Would adding a intel NIC card on pci slot slow down or compete against the flow if data from pci raid cards ?

Anyone have opinion ?

Not "PCI" (there is no "PCI" in Z77/H77 chipset
) but "PCI Express", they are completely different, i.e, parallel shared bus topology vs. serial point-to-point bus topology. There is no "slow down" or "compete" in PCI Express. Moreover NIC is even connected to the chipset's PCI Express controller (x1 link), while RAID card will be connected to CPU's PCI Express controller (x16 or x8 link).


BTW onboard NIC is also connected to the chipset via a PCI Express x1 link, it's no different from a discrete NIC.


Chipset and CPU are connected via Direct Media Interface (DMI) 2.0 = PCI Express 2.0 x4 link.
 
#23 ·

Quote:
Originally Posted by Puwaha  /t/1438027/what-is-a-good-value-server-board-and-cpu-for-a-20tb-whs-flexraid-server#post_22570419


As your data grows, you expose yourself to greater risk with FlexRAID. With ZFS' self-healing filesystem and data integrity... it protects against silent data corruption/bit-rot... and does this on the fly, and in a scheduled "scrub." Granted FlexRAID offers something similar with it's "Verify" function, but this effectively renders your server unusable for hours or even days depending on how much data you have. You have to run a whole verify job too, or it's worthless... so during those painful hours or days, don't change any data on your server, because there is no way to run an update. Don't try to watch a movie, or hope that your DVR-HTPCs hard drives don't fill up, because you won't be able to move DVR recordings.

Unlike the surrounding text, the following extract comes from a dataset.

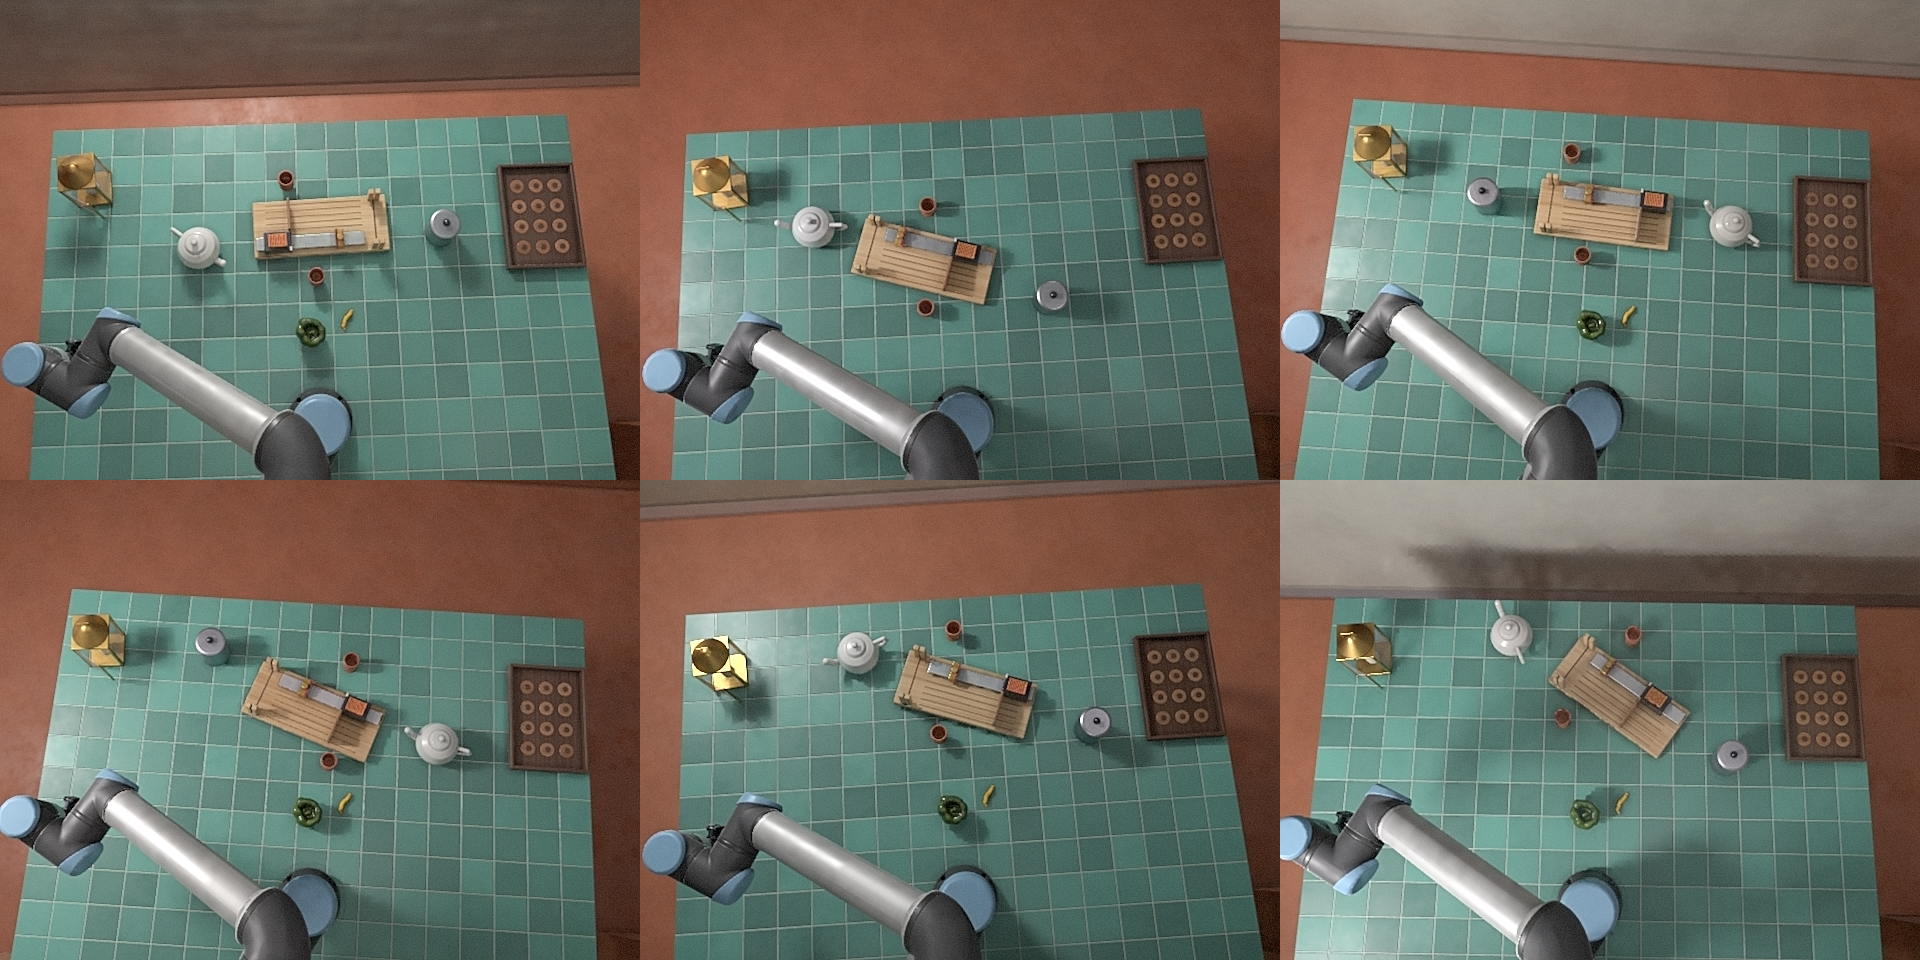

I'm not intimately familiar with ZFS, but am curious to know how it knows that something is bad automatically? My understanding is that this can only happen if you actually access the file in some way, otherwise the system will be completely wasteful if it is continually checking all files for silent corruption. My opinion on the silent corruption is similar to your dismissal of using native format drives. If the file sits there in a corrupted state but I am able to repair that file, then the difference to me is inconsequential.
Quote:
Originally Posted by Puwaha  /t/1438027/what-is-a-good-value-server-board-and-cpu-for-a-20tb-whs-flexraid-server#post_22570419


What's the big deal about bit-rot? There are numerous examples, but a real life study of 1.5 million HDDs in the NetApp database found that on average 1 in 90 SATA drives will have silent corruption... which is not caught by hardware RAID verification processes (much less software.) For a RAID-5 system that works out to one undetected error for every 67 TB of data read. On a full 3TB HDD you can easily hit that 67TB in no time.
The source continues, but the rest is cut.